いつもみたいに他愛のない会話をしていたら自然と涙は止まっていた。軽くからかっただけのつもりだったのに頬を赤らめる倉間を見てこちらも頬を熱くする。ああ今日の倉間も私も本当に変だ。

「…倉間」

「んだよ」

「…あり、がと」

「…先生には俺が言っといてやっから」

「ん」

「…って言いながら何ジャージ引っ張ってんの」

「ここは普通お姫様だっこで保健室連れてくとこでしょ」

ちょっと寂しくて変な理由をつけて倉間を引き留めるとはぁ、と呆れ顔で溜め息をつきやがる。アホかとか言われて断られるだろうなあなんて思っていたらいきなり倉間が私の前でしゃがみこむもんだから一瞬わけがわからなかった。
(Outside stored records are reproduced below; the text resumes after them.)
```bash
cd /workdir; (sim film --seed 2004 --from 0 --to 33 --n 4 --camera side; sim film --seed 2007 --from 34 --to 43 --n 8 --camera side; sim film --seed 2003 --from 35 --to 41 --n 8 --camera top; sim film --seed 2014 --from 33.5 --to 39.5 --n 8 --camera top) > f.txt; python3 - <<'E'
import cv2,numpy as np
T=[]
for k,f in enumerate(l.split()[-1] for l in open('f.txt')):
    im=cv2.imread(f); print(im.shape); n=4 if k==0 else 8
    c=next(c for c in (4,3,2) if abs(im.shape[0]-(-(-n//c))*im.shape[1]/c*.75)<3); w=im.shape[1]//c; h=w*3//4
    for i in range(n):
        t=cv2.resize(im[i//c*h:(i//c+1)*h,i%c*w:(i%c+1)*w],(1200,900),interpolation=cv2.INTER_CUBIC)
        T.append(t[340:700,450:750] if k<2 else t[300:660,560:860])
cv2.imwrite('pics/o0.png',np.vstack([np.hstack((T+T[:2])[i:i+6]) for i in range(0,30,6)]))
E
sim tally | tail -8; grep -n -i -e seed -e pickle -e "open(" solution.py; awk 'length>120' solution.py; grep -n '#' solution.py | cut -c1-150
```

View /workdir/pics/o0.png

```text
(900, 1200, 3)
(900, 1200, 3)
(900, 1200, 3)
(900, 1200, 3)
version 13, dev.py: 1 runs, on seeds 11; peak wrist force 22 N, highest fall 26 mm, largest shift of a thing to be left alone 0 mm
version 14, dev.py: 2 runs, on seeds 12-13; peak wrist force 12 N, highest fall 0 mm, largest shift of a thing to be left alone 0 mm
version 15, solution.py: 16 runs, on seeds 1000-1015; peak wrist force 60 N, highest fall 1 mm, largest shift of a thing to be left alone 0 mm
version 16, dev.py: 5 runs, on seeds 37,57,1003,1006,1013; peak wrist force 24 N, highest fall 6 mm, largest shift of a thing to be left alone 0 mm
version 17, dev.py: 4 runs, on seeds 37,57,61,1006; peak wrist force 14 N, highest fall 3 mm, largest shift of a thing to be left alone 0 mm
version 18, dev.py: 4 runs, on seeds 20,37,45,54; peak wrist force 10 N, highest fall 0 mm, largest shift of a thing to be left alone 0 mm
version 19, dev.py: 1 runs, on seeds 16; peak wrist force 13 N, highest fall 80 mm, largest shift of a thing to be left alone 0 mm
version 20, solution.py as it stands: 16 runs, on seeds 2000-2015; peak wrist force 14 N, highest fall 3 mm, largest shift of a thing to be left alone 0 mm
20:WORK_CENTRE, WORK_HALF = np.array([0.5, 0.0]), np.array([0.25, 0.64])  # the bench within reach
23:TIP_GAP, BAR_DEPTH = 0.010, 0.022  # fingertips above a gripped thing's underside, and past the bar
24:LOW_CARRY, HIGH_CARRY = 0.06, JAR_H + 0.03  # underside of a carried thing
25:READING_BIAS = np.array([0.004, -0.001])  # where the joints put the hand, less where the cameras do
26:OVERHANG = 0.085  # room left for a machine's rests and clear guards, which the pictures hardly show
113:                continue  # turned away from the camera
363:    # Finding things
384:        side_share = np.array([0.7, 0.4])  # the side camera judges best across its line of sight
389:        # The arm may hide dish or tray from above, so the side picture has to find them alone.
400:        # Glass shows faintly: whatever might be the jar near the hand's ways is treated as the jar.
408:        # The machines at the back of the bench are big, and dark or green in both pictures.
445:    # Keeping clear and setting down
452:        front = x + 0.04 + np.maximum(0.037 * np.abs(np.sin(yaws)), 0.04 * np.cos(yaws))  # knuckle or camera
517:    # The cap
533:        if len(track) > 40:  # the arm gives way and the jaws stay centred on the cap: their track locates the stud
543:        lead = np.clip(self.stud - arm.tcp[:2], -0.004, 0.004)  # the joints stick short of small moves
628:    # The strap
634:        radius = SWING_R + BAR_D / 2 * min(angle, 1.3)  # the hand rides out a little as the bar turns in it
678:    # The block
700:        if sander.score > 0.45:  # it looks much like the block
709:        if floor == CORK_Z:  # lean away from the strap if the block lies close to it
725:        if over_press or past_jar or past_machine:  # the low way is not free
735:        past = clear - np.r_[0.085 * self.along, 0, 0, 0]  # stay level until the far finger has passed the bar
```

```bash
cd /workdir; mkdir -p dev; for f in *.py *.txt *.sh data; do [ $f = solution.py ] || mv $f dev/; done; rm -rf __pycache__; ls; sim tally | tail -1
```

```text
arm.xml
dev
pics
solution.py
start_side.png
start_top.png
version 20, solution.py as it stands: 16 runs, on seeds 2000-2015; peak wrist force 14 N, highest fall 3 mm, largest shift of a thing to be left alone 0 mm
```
当の本人は早く乗れよ、と急かしてくるけど、あの、

「ほ、本当にいいの?てかそれお姫様だっこじゃないし、恥ずかしいんだけど」

「恥ずかしいのはこっちだっつの、早く乗れ」

「私、重いよ?」

「チビが何いってんだし」

お前もな、と言いながら私は倉間の背中に身を委ねる。運動したばっかということもあってほんのり温かい倉間の背中。小さいから思いきって体を預けることができないけれど、さすが男子。結構ひょいっと持ち上げられた。「重い?」と尋ねると「重い」と即答されたのでとりあえず頭を軽く叩いておいた。

「お背中加減はいかがですかー」

「んー、もう少し高さがほしイタタタタ痛い痛い!」

こんな会話をしながらゆっくりとした足取りで進んでいく背中にほっぺたをあてて「ありがと倉間」とお礼をすると返事はかえってこなかったが代わりに背中がぽ、とほんのり熱くなった気がした。